Credit her husband, producer John Leventhal, who worked his magic most famously on Shawn Colvin's debut, still my favorite album of the nineties, even though it was released at the tail end of 1989.

Start right at the beginning, with "A Feather's Not A Bird."

Now I'm gonna tell you, it's not about the lyrics. It's about the SOUND, like all great music. I'm not saying the words are bad or irrelevant, but first and foremost you've got to feel it, which I did, almost immediately.

It's the swampy sound.

You remember the swamp, right? Where there's no cell signal and you're living by your wits? That's how music used to be, before everybody was addicted to their mobile and kids called their parents multiple times a day and no one was ever alone. But that's what music is...a one on one experience, just you and what's coming in your ears...and this is so PLEASING!

I appreciate that it starts off with a guitar figure unrepresentative of what comes next, because it sounds like someone's tuning up, preparing, and then they lock onto the groove almost IMMEDIATELY!

Come on. You almost have a hard time not moving, grooving along to the sound. And it keeps getting better, with all the stringed instruments tweaking...and then the chorus is actually understated, like everything important, it's got an almost sexy feel, and the instruments coming out of it...just make you feel better and better.

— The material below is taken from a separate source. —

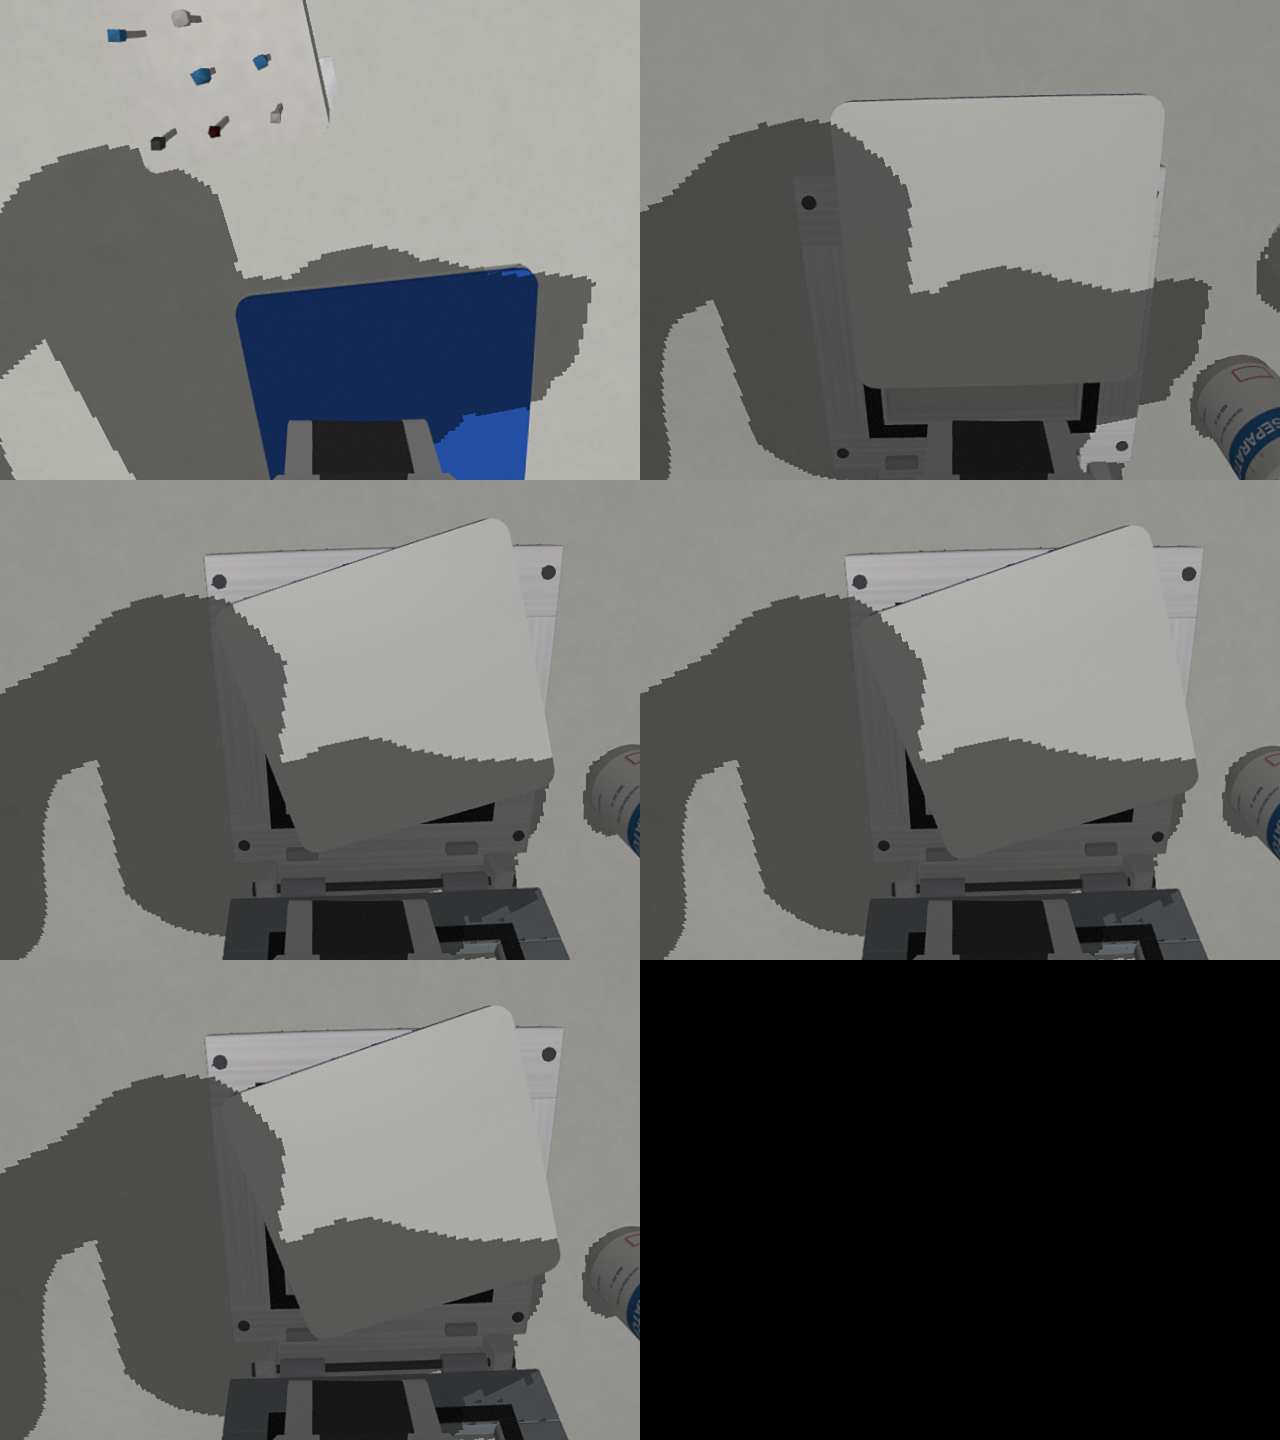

And that's music. It's hard to explain. It's not about being in your face so much as sneaking up on you, entering your orifice when you least expect it and changing your life.

Yes, you can listen to the Top Forty hits and they'll change nothing. You can bump your ass, you can even sing along, but they're soulless. Like Katy Perry's "Roar"... Who wants to hear a woman/child talk about her power when the truth is that's not how life is at all, life is lonely, with more questions than answers, and we don't need music to make us either feel inferior or to charge us up but to...ride shotgun.

This is not supposed to happen. Everybody sitting on the sidelines bitching about the new era keeps stating you can't do this. That there's not enough money and streaming sound quality sucks and rather than marching forward they're giving up. And here's someone who hasn't had a hit for decades delivering something so right...

And you'll get it. Because they put the best track right up front.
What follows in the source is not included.